The patient’s implant was removed when it could no longer be identified by touching the patient's skin. The pains started after this removal.

If at any time the implant cannot be found by touch, it should be located and removed as soon as medically appropriate, according to Nexplanon's safety information.

Examinations showed that the removal of the implant had not gone well. The patient had suffered a major ulnar injury with damage to the middle part of the upper arm. The patient experienced severe radiating pain when the doctors tapped on her upper arm.

The patient required surgery to have sections of her ulnar nerve replaced by a nerve graft.

The other woman who is the subject of the article lost mobility in her little finger and ring finger. During examinations one and a half months after removal of the contraceptive device, surgeons discovered a sensory nerve and a blood vessel attached to scar tissue on the ulnar nerve.

Three years after the procedure, the patient still has reduced grip strength and ability to feel and pick up tactile signals.

This is a surgery photo taken of the first patient. You can see a small part of the ulnar nerve saved by the surgeons that is being kept alive with white elastic. What you see below is the part of the ulnar nerve that had to be replaced with a nerve graft. The joints for the nerve graft are shown by the white arrows.

Contraceptive implant use increasing in Norway

According to the Norwegian Prescription Database, 28 298 Norwegians used a contraceptive implant in 2020.

A total of nearly 346 000 women used contraceptives in 2020, according to the Database, not including IUDs and vaginal rings.

Contraceptive implants and hormonal IUDs only contain a progestogen, and are thus not associated with an increased risk of blood clots.

According to the Scandinavian health website NHI.no (link in Norwegian), research has shown the risk of becoming pregnant with the contraceptive implant to be approximately zero within the treatment period.

More competent therapists

The surgeons behind the article do not believe that the use of birth control implants is a problem. They point out that cases of nerve damage associated with the implant are few, and that those that do occur happen when nerves are pulled during removal of the implant.
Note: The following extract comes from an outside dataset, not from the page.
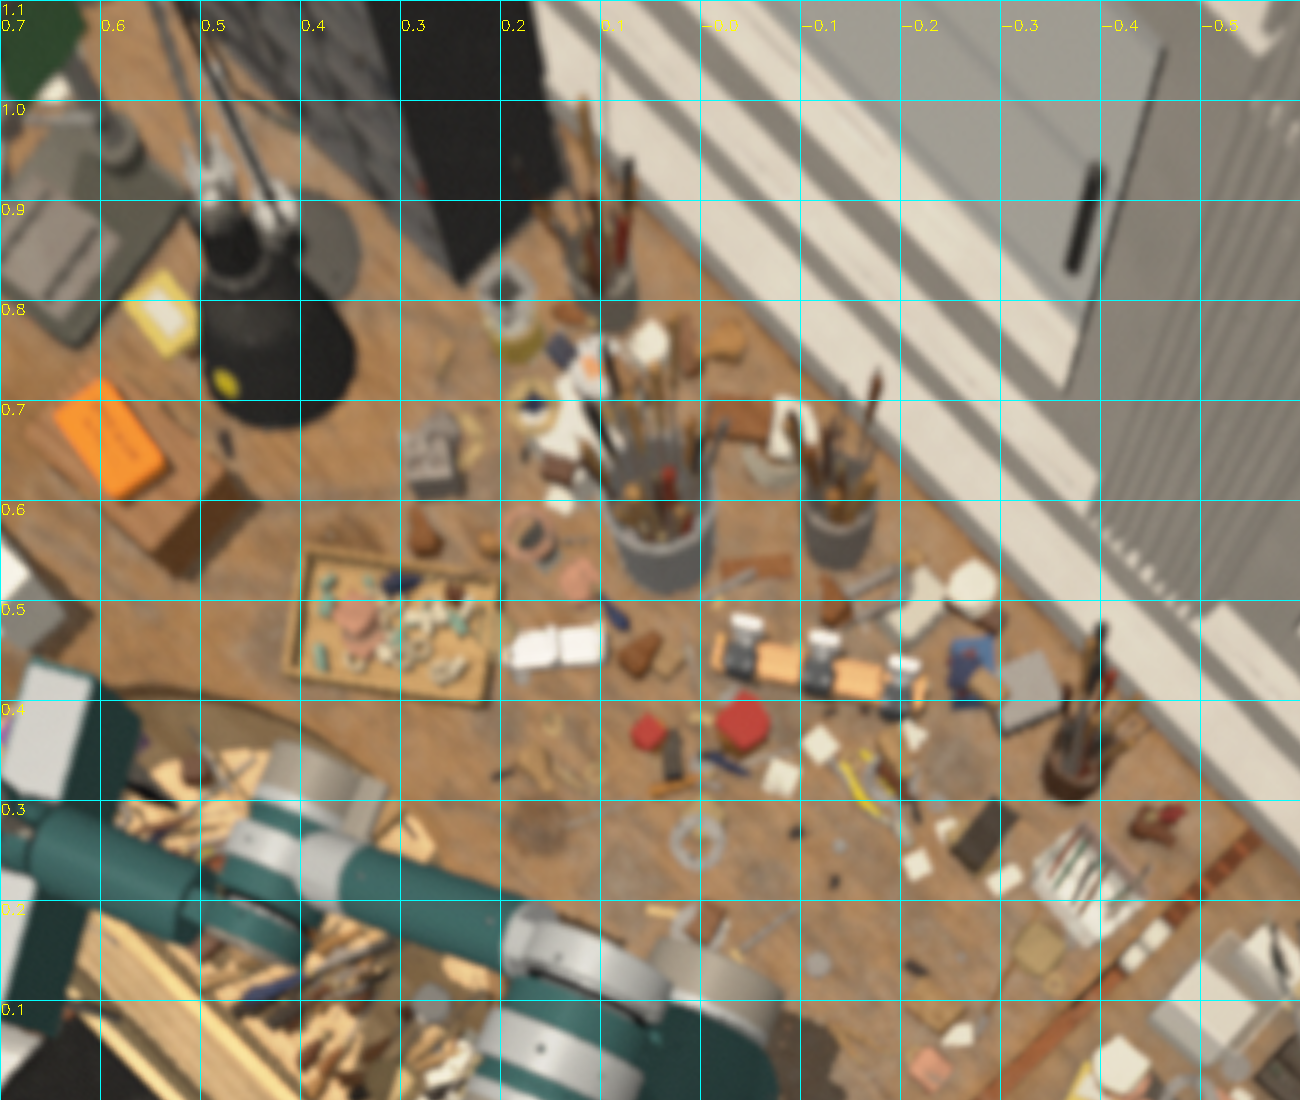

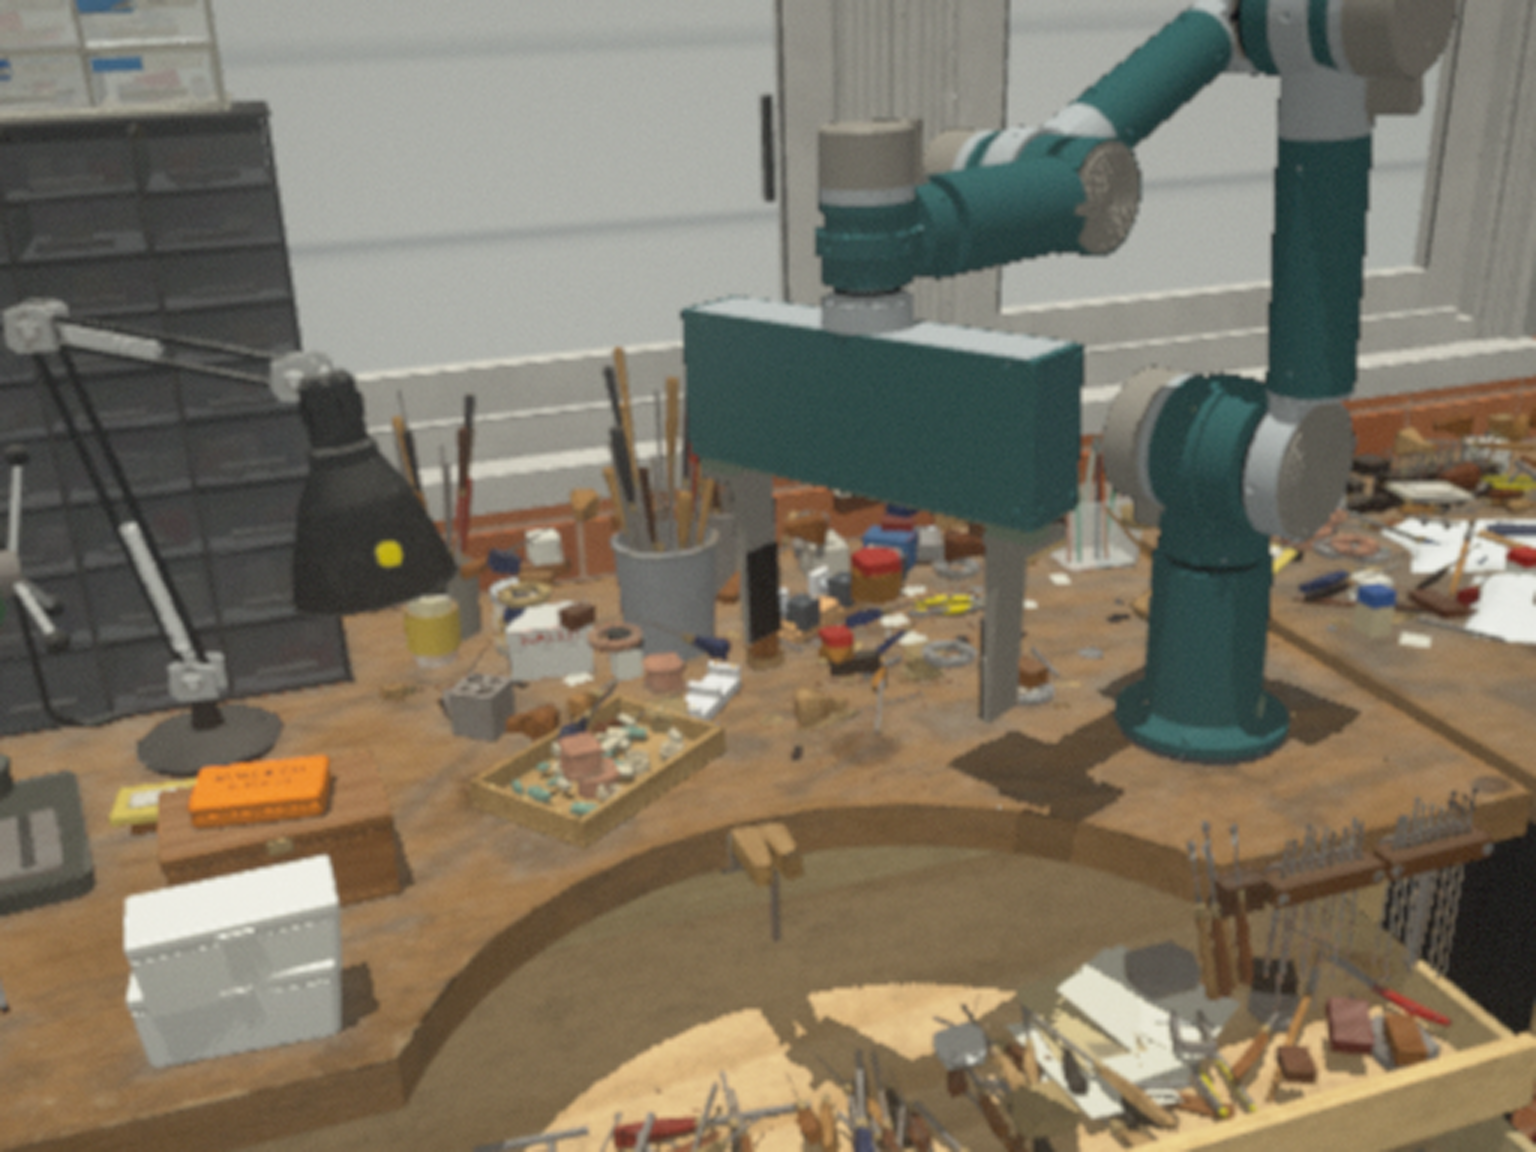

Their point is that health professionals must be careful when inserting the implants. When it is difficult to feel the contraceptive device, they should call in a surgeon who is experienced in working close to nerves and blood vessels.

This referral is often made too late, according to the surgeons. They believe that the hand surgery department should be contacted more quickly to reduce the risk of a potential nerve injury.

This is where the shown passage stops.